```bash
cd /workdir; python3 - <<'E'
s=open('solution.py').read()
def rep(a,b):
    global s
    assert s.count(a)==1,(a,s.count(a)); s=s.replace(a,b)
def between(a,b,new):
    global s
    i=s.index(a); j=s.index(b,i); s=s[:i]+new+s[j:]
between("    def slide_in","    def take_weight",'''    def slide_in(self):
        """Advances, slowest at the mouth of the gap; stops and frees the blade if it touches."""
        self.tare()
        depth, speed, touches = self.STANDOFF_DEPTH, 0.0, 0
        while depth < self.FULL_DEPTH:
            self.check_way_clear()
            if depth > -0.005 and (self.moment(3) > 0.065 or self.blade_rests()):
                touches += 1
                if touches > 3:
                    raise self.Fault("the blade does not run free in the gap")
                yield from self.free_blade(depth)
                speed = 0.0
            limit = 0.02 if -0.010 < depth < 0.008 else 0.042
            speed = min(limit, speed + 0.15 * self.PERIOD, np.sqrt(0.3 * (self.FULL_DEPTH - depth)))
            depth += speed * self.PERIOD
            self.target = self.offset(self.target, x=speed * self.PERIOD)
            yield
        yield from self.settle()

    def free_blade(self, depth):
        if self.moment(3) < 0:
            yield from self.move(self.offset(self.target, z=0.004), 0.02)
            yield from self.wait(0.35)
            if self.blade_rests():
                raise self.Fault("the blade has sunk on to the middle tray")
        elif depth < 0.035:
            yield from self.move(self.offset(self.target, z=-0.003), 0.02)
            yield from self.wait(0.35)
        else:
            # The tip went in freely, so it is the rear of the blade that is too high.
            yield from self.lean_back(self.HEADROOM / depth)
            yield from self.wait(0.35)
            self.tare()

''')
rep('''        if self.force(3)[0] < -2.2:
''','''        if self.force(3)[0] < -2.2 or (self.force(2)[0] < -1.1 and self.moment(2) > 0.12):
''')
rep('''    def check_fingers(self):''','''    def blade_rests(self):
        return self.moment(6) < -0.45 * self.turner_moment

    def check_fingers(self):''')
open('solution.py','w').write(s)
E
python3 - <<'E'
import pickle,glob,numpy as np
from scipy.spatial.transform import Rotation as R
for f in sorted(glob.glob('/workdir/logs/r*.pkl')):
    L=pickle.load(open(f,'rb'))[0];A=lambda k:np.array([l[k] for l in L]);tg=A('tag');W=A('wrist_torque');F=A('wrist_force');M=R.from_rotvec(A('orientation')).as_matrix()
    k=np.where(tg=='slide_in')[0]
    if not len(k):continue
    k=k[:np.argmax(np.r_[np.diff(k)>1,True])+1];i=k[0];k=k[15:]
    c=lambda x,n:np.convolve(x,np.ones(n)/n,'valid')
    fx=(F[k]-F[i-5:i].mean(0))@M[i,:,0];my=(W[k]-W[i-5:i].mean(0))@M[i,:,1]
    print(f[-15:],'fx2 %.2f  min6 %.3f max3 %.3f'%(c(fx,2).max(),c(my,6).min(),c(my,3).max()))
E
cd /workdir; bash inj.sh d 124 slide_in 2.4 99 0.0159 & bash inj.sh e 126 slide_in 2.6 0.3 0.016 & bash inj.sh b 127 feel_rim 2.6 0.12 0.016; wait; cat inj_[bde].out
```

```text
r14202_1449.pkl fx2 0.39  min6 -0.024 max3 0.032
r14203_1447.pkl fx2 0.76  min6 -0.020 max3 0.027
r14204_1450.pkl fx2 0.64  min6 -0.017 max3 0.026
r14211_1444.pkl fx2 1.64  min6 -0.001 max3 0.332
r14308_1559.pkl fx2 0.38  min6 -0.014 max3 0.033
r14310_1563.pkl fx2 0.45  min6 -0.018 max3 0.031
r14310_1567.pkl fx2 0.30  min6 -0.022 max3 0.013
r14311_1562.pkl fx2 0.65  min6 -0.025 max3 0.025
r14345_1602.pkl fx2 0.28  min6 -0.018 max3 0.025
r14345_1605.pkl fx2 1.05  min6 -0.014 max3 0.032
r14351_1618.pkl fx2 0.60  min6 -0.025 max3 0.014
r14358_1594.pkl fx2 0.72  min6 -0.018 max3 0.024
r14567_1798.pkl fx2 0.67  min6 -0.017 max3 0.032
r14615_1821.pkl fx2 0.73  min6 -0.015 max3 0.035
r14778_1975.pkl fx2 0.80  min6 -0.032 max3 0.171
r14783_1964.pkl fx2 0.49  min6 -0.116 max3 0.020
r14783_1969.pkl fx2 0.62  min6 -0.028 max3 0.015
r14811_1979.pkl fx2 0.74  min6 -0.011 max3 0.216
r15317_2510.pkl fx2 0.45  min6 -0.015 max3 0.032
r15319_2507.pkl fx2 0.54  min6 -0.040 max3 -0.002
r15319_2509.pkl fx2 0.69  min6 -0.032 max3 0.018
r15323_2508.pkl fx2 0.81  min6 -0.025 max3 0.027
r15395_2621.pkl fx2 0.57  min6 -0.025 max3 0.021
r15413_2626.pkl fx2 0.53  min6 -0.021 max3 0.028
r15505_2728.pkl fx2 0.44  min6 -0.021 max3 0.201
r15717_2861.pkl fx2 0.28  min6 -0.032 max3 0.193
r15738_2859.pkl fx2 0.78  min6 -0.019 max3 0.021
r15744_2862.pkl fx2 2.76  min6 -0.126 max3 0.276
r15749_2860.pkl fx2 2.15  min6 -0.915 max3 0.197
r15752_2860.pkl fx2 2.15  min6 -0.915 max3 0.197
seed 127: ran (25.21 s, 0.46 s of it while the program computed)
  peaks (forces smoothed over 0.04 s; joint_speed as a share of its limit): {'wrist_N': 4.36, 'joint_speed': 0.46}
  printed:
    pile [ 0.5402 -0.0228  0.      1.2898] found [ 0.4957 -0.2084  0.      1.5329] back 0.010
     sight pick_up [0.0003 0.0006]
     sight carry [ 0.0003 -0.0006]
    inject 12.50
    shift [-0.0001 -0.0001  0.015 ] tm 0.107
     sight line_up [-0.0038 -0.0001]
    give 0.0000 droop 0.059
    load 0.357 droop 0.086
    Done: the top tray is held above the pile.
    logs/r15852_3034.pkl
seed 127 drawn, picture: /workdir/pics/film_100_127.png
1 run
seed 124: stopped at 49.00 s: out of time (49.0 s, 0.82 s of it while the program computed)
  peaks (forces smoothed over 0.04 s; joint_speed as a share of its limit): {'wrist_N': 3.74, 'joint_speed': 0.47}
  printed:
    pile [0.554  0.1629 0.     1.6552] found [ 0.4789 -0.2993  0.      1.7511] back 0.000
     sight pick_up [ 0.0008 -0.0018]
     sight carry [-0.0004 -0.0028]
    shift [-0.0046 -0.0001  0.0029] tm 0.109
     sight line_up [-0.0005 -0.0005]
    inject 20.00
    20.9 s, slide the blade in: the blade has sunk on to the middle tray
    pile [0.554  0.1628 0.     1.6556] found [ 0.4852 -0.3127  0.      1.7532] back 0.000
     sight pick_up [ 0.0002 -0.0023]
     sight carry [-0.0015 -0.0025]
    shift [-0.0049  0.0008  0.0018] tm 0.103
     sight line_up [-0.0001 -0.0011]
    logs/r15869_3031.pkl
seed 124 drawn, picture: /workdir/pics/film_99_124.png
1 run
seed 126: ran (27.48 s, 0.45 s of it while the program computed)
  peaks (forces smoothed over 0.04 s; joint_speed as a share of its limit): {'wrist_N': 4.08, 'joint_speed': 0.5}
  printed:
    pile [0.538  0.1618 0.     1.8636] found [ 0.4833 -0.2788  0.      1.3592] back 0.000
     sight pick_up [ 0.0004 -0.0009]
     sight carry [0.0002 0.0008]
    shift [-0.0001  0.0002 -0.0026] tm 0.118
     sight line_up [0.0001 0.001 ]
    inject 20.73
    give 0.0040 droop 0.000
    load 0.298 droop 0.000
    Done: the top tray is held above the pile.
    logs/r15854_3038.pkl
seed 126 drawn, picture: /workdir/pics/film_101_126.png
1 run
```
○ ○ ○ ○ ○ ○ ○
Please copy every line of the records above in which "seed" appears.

seed 127: ran (25.21 s, 0.46 s of it while the program computed)
seed 127 drawn, picture: /workdir/pics/film_100_127.png
seed 124: stopped at 49.00 s: out of time (49.0 s, 0.82 s of it while the program computed)
seed 124 drawn, picture: /workdir/pics/film_99_124.png
seed 126: ran (27.48 s, 0.45 s of it while the program computed)
seed 126 drawn, picture: /workdir/pics/film_101_126.png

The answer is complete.